3. (20 points) Now optimize your code for minimum size. This time, do absolutely anything you can think of to make the code as small as possible. How large is it? How fast is it? The resulting optimized code is typically very similar to a naive compilation
   Hmmm.... I'm not getting any brainstorms to shrink it past the second "unoptimized" solution...
4. (30 points) Finally, optimize your code for a compromise between speed and size on a dual-pipeline superscalar MIPS, as shown on pages 511 through 514 (use the book version, not my lecture version, since the book version is easier to look up details on). Also as on page 513, you should assume a delayed branch this time. How big is your code? How fast? Note that this last one won't have a unique correct answer; as you found in the previous parts of the problem, you can trade off space vs. time, and I've deliberately not told you exactly how to trade (all the same, a minimum-size answer will likely lose points for being slow, and a minimum-time answer will likely lose points for being big).

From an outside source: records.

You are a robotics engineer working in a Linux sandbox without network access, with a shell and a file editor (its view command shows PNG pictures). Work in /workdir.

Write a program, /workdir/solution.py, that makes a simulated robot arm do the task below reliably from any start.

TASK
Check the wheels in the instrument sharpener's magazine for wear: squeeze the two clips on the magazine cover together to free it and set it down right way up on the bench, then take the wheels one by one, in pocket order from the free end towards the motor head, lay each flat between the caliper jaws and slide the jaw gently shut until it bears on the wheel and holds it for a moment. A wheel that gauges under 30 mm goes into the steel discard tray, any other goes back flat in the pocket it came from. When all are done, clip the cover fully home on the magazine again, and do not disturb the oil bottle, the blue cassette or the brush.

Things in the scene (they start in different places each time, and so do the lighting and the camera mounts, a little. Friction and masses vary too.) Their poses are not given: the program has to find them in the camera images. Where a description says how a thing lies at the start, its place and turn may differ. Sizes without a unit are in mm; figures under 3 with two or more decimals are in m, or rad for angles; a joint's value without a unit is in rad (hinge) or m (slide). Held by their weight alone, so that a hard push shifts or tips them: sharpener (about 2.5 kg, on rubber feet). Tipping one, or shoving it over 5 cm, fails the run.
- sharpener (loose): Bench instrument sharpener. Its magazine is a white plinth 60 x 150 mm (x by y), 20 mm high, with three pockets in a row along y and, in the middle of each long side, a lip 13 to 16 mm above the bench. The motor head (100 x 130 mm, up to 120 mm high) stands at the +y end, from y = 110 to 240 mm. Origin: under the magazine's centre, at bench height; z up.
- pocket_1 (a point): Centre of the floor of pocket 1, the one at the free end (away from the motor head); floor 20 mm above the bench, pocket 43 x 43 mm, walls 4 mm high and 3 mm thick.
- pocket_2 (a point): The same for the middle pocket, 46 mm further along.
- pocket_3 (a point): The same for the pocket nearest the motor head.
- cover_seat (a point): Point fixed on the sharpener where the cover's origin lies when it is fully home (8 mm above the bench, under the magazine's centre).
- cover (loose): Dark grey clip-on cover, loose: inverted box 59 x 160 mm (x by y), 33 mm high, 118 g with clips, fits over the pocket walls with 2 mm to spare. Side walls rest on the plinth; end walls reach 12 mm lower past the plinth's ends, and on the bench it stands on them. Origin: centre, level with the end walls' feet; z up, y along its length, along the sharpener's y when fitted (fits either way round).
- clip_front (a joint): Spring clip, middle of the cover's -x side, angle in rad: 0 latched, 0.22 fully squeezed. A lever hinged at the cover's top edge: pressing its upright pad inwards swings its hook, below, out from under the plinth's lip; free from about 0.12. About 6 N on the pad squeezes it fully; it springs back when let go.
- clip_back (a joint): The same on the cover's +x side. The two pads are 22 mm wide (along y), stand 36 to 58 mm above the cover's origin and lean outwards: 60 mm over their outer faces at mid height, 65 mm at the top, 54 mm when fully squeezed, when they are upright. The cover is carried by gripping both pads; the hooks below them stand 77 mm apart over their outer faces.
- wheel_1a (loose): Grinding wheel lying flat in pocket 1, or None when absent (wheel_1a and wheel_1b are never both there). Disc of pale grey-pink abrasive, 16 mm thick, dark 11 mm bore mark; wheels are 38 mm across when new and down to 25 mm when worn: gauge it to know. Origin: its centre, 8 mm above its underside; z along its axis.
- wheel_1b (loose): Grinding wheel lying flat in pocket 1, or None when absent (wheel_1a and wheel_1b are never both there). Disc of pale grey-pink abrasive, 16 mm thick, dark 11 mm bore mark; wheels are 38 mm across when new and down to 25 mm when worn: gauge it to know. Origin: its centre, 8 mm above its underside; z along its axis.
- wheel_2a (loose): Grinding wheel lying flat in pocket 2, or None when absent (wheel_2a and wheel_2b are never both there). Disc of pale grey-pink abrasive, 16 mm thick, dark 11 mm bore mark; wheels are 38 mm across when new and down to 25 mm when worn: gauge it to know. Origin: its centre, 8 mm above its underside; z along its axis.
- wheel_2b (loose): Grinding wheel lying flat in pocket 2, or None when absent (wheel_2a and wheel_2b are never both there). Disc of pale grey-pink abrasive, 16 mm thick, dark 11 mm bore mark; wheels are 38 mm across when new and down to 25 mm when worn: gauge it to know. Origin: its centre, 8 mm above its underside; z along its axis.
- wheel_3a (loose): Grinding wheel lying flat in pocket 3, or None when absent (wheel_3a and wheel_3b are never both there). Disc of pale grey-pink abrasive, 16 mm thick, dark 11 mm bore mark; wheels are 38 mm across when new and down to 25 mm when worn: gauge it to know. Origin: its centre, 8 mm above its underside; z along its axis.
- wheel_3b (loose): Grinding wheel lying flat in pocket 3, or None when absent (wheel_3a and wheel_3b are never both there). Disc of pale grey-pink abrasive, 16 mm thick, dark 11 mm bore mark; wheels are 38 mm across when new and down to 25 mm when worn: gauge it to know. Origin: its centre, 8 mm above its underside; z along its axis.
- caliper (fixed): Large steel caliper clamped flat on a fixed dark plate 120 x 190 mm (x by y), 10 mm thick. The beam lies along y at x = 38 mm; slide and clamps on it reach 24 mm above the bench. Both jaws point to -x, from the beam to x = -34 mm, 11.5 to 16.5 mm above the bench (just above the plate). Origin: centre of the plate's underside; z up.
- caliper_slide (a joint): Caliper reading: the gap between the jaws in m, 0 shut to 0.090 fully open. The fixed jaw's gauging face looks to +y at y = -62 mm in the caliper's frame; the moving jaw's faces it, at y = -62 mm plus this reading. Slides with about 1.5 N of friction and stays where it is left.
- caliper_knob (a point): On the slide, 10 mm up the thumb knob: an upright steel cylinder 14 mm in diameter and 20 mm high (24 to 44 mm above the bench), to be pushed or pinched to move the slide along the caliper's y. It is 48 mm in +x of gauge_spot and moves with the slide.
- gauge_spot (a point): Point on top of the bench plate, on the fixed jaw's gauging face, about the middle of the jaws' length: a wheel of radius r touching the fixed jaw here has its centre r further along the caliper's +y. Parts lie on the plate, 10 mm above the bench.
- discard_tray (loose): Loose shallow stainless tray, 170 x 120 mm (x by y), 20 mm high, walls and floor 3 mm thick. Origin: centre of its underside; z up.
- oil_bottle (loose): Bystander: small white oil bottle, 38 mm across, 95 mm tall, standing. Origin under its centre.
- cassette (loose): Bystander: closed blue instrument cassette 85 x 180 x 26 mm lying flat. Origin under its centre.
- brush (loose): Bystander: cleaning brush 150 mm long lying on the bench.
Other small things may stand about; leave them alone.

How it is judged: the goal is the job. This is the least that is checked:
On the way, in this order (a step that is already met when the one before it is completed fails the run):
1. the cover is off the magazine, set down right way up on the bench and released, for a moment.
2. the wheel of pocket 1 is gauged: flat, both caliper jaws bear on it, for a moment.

   I'll write this down so we can see what's going down which pipeline. Hmmm.... just to give another example of different approaches, I'll unroll two iterations of the loop. Since I'm using pointers into the string array, running the array backwards won't help.

         add  $t1, $zero, $zero                                  # init checksum
   
         lui  $t2, high(string)                                  # pointer to string
         addi $t2, low(string)
   
         lui   $t3, high(table)                                  # get pointer to table
         addi  $t3, low(table)
   
         addi  $t4, $t2, 100                                     # pointer past end of string
   	  
         addi  $t7, $zero, 0                                     # so we can add them on the first iteration
         addi  $t8, $zero, 0
   
   loop  add   $t1, $t1, $t7         lbu   $t5, 0($t4)           # checksum from last iteration; get string[i]
         add   $t1, $t1, $t8         lbu   $t6, 1($t4)           # checksum from last iteration; get string[i+1]
         sll   $t5, $t5, 2
         add   $t5, $t3, $t5
         sll   $t6, $t6, 2           lw    $t7, 0($t5)           # table[string[i]]
         add   $t6, $t3, $t6
         addi  $t4, $t4,  2          lw    $t8, 0($t6)           # table[string[i+1]]
         slt   $t9, $t4, $t2
         bne   $t9, $zero, loop
   
         add   $t1, $t1, $t7                                     # checksum from last iteration
         add   $t1, $t1, $t8
   
         andi  $t1, $t1, 255                                     # modulus
         

   Assuming we don't actually need to put no-ops in the code to force the instructions into the correct pipelines, this is 24 instructions or 96 bytes. Filling the pipe takes 4 cycles, then 8 cycles for the preamble, (50 * 10)-1 = 499 for the loop (remember, there is a one-cycle stall every iteration but the last), and three cycles for the cleanup code at the end for a total of 506 cycles. It's a pretty extraordinary coincidence that I got the number of cycles for this solution as my full-speed non-superscalar. How much better to you suppose it could be if either pipe could do arithmetic?